Compare XPeng’s numbers with its close rival Li Auto (NASDAQ:LI) and we see that the latter has managed to achieve a positive net income and net margin growth. In particular, Li Auto has managed to achieve a net income growth of 652.70% from 2022 to 2023. Considering that both companies are in the same EV space and offer their products to similar markets, we clearly see that XPeng may not be the best candidate if you’re looking to invest in a young and potentially profitable Chinese EV company.
Concerning Free Cash Flow
While the company’s free cash flow position is improving, it’s difficult to discount the fact that this metric has been negative for the past 5 years. This means that the company has no excess cash after accounting for operating and capital expenditures. Free cash flow is a powerful tool for companies to reinvest, issue dividends, buy back shares and also pay down debt – but we see that XPeng is still lacking in this area.

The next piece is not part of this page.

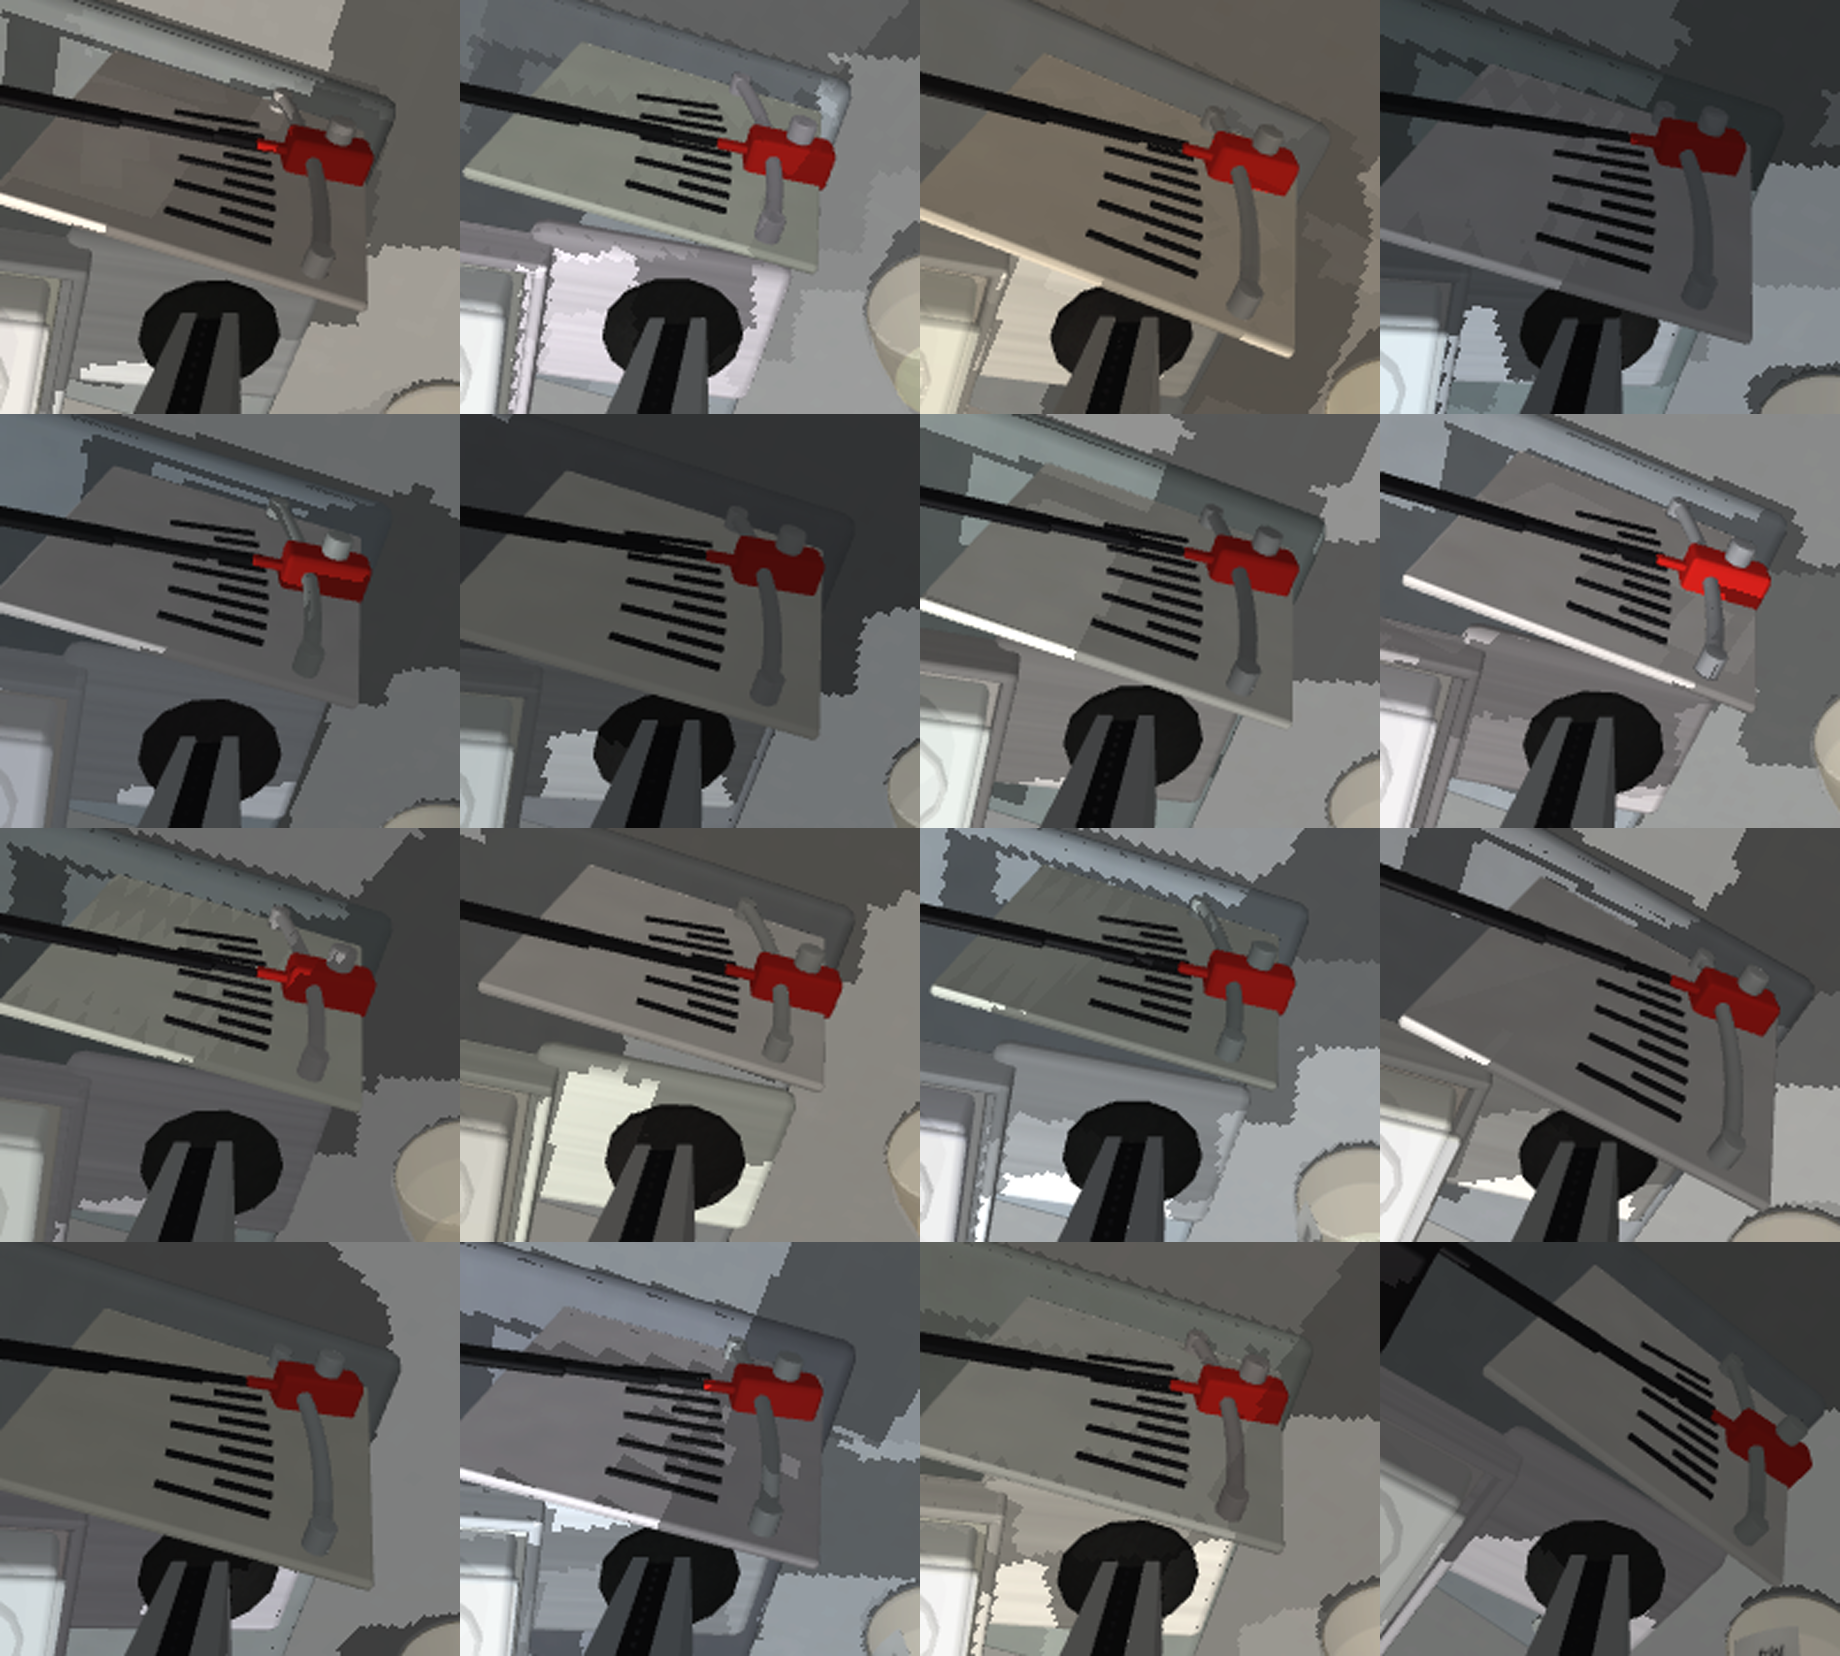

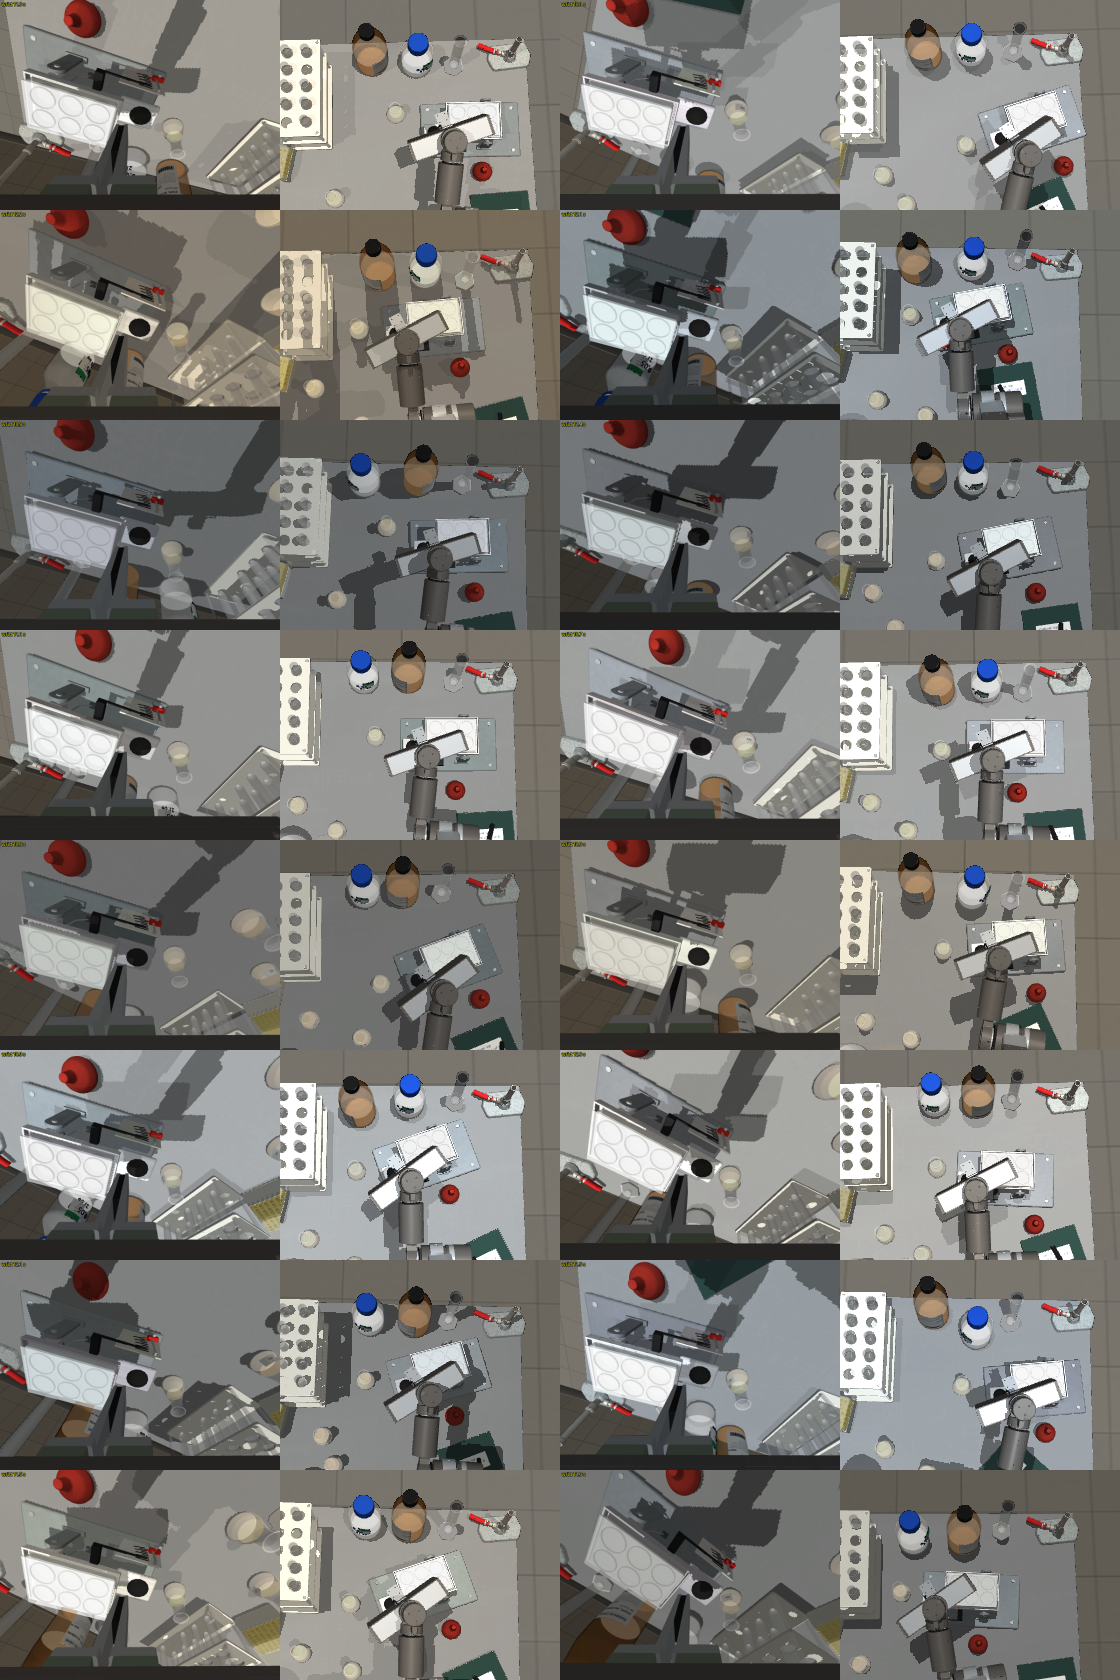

In comparison, companies like Li Auto have much more freedom to innovate, pay off obligations or benefit investors due to their stronger free cash flow position. Now, it is definitely possible that XPeng may potentially increase its free cash flow, especially after its expansion efforts. However, as of the current situation, I would be wary.
Valuation
Now, I usually initiate coverage on companies with a proven track record. I prefer when trends in earnings-per-share and free cash flow figures are more or less established. However, in the case of XPeng, the company’s earnings and free cash flow are still deeply in the red.
Clearly from above, analysts expect the earliest breakeven point for XPeng to be in 2025. Nevertheless, I will use the most optimistic assumptions to do my calculations. Let us assume that the company breaks even this year – an assumption that surpasses most analysts’ projections. I will also assume a 35% annualised growth in earnings over the next 5 years, since the company does have immense growth potential. I’ll go for a projected P/E of 28 – which I believe is a fair multiple to pay for a car company – and will discount future values with a minimum annual rate of return of 8%. Finally, I’ll slap on a modest 10% margin of safety, though it should really be higher than that.
Now, we see that we have arrived at a fair value of $7.69 for XPEV stock. Keep in mind that these are based on assumptions that exceed the upper bound of analyst estimates. Currently, the stock trades at over $8 a share. This would imply that even in the most optimistic case, XPEV stock is overvalued.
Investment decision
To conclude, it cannot be denied that XPeng is a company with huge growth potential. It is also without a doubt that the company produces quality vehicles, and stands to gain more market share with its expansion efforts. That being said, the potential hurdles in the future, coupled with its current financial struggles, indicate to me that the risk-to-reward ratio of investing in the company stock is not the most favourable at the current moment. In addition, further quantitative analysis shows that even in the most bullish of estimates, you’d still be paying a premium if you had invested in the stock today. I’m a sucker for growth, so this is not necessarily a ‘Sell’ to me just yet, but let’s all give the company time to stabilise itself. I conclude my analysis with a ‘Hold’ rating on XPEV stock.
Analyst’s Disclosure: I/we have no stock, option or similar derivative position in any of the companies mentioned, and no plans to initiate any such positions within the next 72 hours. I wrote this article myself, and it expresses my own opinions. I am not receiving compensation for it (other than from Seeking Alpha). I have no business relationship with any company whose stock is mentioned in this article.